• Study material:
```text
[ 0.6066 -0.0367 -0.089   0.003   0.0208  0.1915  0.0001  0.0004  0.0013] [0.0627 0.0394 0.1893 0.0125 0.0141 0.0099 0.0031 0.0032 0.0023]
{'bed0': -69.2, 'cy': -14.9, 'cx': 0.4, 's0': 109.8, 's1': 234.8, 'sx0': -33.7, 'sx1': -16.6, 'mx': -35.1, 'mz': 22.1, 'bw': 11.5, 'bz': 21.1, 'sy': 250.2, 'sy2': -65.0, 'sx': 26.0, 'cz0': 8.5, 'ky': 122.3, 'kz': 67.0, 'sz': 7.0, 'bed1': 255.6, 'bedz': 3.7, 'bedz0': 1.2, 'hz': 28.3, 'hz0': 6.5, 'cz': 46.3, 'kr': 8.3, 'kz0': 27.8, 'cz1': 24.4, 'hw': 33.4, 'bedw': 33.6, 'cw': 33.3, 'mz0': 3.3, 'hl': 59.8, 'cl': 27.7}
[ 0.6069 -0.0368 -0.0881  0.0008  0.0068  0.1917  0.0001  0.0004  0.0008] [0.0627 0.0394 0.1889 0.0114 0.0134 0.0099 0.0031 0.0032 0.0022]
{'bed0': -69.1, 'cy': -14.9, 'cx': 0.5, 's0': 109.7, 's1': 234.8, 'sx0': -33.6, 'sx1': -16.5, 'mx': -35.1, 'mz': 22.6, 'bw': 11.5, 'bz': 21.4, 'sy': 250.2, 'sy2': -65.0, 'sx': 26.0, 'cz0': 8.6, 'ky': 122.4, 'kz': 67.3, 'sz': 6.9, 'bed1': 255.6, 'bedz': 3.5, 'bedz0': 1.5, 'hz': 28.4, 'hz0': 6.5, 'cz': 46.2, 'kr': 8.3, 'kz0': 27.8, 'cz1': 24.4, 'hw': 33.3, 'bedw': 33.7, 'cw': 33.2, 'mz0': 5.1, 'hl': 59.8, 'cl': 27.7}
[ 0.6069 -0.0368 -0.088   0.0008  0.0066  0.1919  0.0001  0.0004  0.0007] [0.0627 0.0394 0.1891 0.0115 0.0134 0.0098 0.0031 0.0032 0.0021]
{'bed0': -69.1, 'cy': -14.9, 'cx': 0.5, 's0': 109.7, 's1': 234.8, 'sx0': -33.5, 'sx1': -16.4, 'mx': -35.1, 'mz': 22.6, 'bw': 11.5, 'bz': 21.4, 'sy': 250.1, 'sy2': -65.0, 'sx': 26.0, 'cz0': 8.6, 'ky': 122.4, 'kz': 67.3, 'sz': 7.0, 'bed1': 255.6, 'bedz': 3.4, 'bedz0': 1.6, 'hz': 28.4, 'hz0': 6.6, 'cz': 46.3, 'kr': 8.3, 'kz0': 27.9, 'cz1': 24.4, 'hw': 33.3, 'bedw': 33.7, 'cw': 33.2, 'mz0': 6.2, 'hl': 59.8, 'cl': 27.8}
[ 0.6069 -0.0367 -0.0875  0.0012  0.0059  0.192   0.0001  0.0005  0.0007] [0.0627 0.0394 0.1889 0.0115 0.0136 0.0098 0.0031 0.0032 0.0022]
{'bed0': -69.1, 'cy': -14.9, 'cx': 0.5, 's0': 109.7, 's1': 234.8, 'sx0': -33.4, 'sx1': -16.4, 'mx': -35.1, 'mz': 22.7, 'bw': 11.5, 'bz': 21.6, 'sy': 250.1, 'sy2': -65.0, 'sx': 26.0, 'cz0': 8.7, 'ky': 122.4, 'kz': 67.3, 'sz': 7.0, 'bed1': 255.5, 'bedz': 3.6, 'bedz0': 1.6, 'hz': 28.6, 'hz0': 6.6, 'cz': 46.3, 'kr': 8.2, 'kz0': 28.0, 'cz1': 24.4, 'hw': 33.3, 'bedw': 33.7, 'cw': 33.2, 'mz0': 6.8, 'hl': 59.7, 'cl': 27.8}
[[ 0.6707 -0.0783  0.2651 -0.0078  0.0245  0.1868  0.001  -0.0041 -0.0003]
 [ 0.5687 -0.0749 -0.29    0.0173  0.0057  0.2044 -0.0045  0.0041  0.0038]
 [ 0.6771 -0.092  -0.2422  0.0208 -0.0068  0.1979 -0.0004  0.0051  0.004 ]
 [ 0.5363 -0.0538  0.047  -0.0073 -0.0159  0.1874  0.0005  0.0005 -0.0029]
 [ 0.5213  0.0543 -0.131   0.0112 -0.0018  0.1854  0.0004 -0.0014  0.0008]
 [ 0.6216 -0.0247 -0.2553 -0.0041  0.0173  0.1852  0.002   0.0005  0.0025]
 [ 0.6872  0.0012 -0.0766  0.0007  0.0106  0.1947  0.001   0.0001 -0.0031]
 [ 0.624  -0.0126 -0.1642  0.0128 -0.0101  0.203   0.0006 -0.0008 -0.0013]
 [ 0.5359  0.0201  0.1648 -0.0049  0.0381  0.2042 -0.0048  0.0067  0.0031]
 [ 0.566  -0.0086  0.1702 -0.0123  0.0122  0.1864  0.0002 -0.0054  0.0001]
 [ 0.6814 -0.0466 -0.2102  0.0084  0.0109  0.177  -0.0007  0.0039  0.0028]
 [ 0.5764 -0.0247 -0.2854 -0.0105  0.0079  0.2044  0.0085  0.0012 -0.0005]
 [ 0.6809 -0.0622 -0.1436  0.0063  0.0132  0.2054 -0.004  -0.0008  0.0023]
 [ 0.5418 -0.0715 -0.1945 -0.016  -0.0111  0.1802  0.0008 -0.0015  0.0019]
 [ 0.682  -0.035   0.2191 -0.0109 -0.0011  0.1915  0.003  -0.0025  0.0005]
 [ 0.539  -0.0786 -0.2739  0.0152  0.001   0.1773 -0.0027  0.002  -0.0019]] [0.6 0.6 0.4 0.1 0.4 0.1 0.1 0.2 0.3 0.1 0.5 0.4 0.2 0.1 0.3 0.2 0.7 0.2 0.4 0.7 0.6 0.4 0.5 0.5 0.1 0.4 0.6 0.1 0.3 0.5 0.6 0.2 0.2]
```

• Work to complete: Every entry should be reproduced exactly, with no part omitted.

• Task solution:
```text
[ 0.6066 -0.0367 -0.089   0.003   0.0208  0.1915  0.0001  0.0004  0.0013] [0.0627 0.0394 0.1893 0.0125 0.0141 0.0099 0.0031 0.0032 0.0023]
{'bed0': -69.2, 'cy': -14.9, 'cx': 0.4, 's0': 109.8, 's1': 234.8, 'sx0': -33.7, 'sx1': -16.6, 'mx': -35.1, 'mz': 22.1, 'bw': 11.5, 'bz': 21.1, 'sy': 250.2, 'sy2': -65.0, 'sx': 26.0, 'cz0': 8.5, 'ky': 122.3, 'kz': 67.0, 'sz': 7.0, 'bed1': 255.6, 'bedz': 3.7, 'bedz0': 1.2, 'hz': 28.3, 'hz0': 6.5, 'cz': 46.3, 'kr': 8.3, 'kz0': 27.8, 'cz1': 24.4, 'hw': 33.4, 'bedw': 33.6, 'cw': 33.3, 'mz0': 3.3, 'hl': 59.8, 'cl': 27.7}
[ 0.6069 -0.0368 -0.0881  0.0008  0.0068  0.1917  0.0001  0.0004  0.0008] [0.0627 0.0394 0.1889 0.0114 0.0134 0.0099 0.0031 0.0032 0.0022]
{'bed0': -69.1, 'cy': -14.9, 'cx': 0.5, 's0': 109.7, 's1': 234.8, 'sx0': -33.6, 'sx1': -16.5, 'mx': -35.1, 'mz': 22.6, 'bw': 11.5, 'bz': 21.4, 'sy': 250.2, 'sy2': -65.0, 'sx': 26.0, 'cz0': 8.6, 'ky': 122.4, 'kz': 67.3, 'sz': 6.9, 'bed1': 255.6, 'bedz': 3.5, 'bedz0': 1.5, 'hz': 28.4, 'hz0': 6.5, 'cz': 46.2, 'kr': 8.3, 'kz0': 27.8, 'cz1': 24.4, 'hw': 33.3, 'bedw': 33.7, 'cw': 33.2, 'mz0': 5.1, 'hl': 59.8, 'cl': 27.7}
[ 0.6069 -0.0368 -0.088   0.0008  0.0066  0.1919  0.0001  0.0004  0.0007] [0.0627 0.0394 0.1891 0.0115 0.0134 0.0098 0.0031 0.0032 0.0021]
{'bed0': -69.1, 'cy': -14.9, 'cx': 0.5, 's0': 109.7, 's1': 234.8, 'sx0': -33.5, 'sx1': -16.4, 'mx': -35.1, 'mz': 22.6, 'bw': 11.5, 'bz': 21.4, 'sy': 250.1, 'sy2': -65.0, 'sx': 26.0, 'cz0': 8.6, 'ky': 122.4, 'kz': 67.3, 'sz': 7.0, 'bed1': 255.6, 'bedz': 3.4, 'bedz0': 1.6, 'hz': 28.4, 'hz0': 6.6, 'cz': 46.3, 'kr': 8.3, 'kz0': 27.9, 'cz1': 24.4, 'hw': 33.3, 'bedw': 33.7, 'cw': 33.2, 'mz0': 6.2, 'hl': 59.8, 'cl': 27.8}
[ 0.6069 -0.0367 -0.0875  0.0012  0.0059  0.192   0.0001  0.0005  0.0007] [0.0627 0.0394 0.1889 0.0115 0.0136 0.0098 0.0031 0.0032 0.0022]
{'bed0': -69.1, 'cy': -14.9, 'cx': 0.5, 's0': 109.7, 's1': 234.8, 'sx0': -33.4, 'sx1': -16.4, 'mx': -35.1, 'mz': 22.7, 'bw': 11.5, 'bz': 21.6, 'sy': 250.1, 'sy2': -65.0, 'sx': 26.0, 'cz0': 8.7, 'ky': 122.4, 'kz': 67.3, 'sz': 7.0, 'bed1': 255.5, 'bedz': 3.6, 'bedz0': 1.6, 'hz': 28.6, 'hz0': 6.6, 'cz': 46.3, 'kr': 8.2, 'kz0': 28.0, 'cz1': 24.4, 'hw': 33.3, 'bedw': 33.7, 'cw': 33.2, 'mz0': 6.8, 'hl': 59.7, 'cl': 27.8}
[[ 0.6707 -0.0783  0.2651 -0.0078  0.0245  0.1868  0.001  -0.0041 -0.0003]
 [ 0.5687 -0.0749 -0.29    0.0173  0.0057  0.2044 -0.0045  0.0041  0.0038]
 [ 0.6771 -0.092  -0.2422  0.0208 -0.0068  0.1979 -0.0004  0.0051  0.004 ]
 [ 0.5363 -0.0538  0.047  -0.0073 -0.0159  0.1874  0.0005  0.0005 -0.0029]
 [ 0.5213  0.0543 -0.131   0.0112 -0.0018  0.1854  0.0004 -0.0014  0.0008]
 [ 0.6216 -0.0247 -0.2553 -0.0041  0.0173  0.1852  0.002   0.0005  0.0025]
 [ 0.6872  0.0012 -0.0766  0.0007  0.0106  0.1947  0.001   0.0001 -0.0031]
 [ 0.624  -0.0126 -0.1642  0.0128 -0.0101  0.203   0.0006 -0.0008 -0.0013]
 [ 0.5359  0.0201  0.1648 -0.0049  0.0381  0.2042 -0.0048  0.0067  0.0031]
 [ 0.566  -0.0086  0.1702 -0.0123  0.0122  0.1864  0.0002 -0.0054  0.0001]
 [ 0.6814 -0.0466 -0.2102  0.0084  0.0109  0.177  -0.0007  0.0039  0.0028]
 [ 0.5764 -0.0247 -0.2854 -0.0105  0.0079  0.2044  0.0085  0.0012 -0.0005]
 [ 0.6809 -0.0622 -0.1436  0.0063  0.0132  0.2054 -0.004  -0.0008  0.0023]
 [ 0.5418 -0.0715 -0.1945 -0.016  -0.0111  0.1802  0.0008 -0.0015  0.0019]
 [ 0.682  -0.035   0.2191 -0.0109 -0.0011  0.1915  0.003  -0.0025  0.0005]
 [ 0.539  -0.0786 -0.2739  0.0152  0.001   0.1773 -0.0027  0.002  -0.0019]] [0.6 0.6 0.4 0.1 0.4 0.1 0.1 0.2 0.3 0.1 0.5 0.4 0.2 0.1 0.3 0.2 0.7 0.2 0.4 0.7 0.6 0.4 0.5 0.5 0.1 0.4 0.6 0.1 0.3 0.5 0.6 0.2 0.2]
```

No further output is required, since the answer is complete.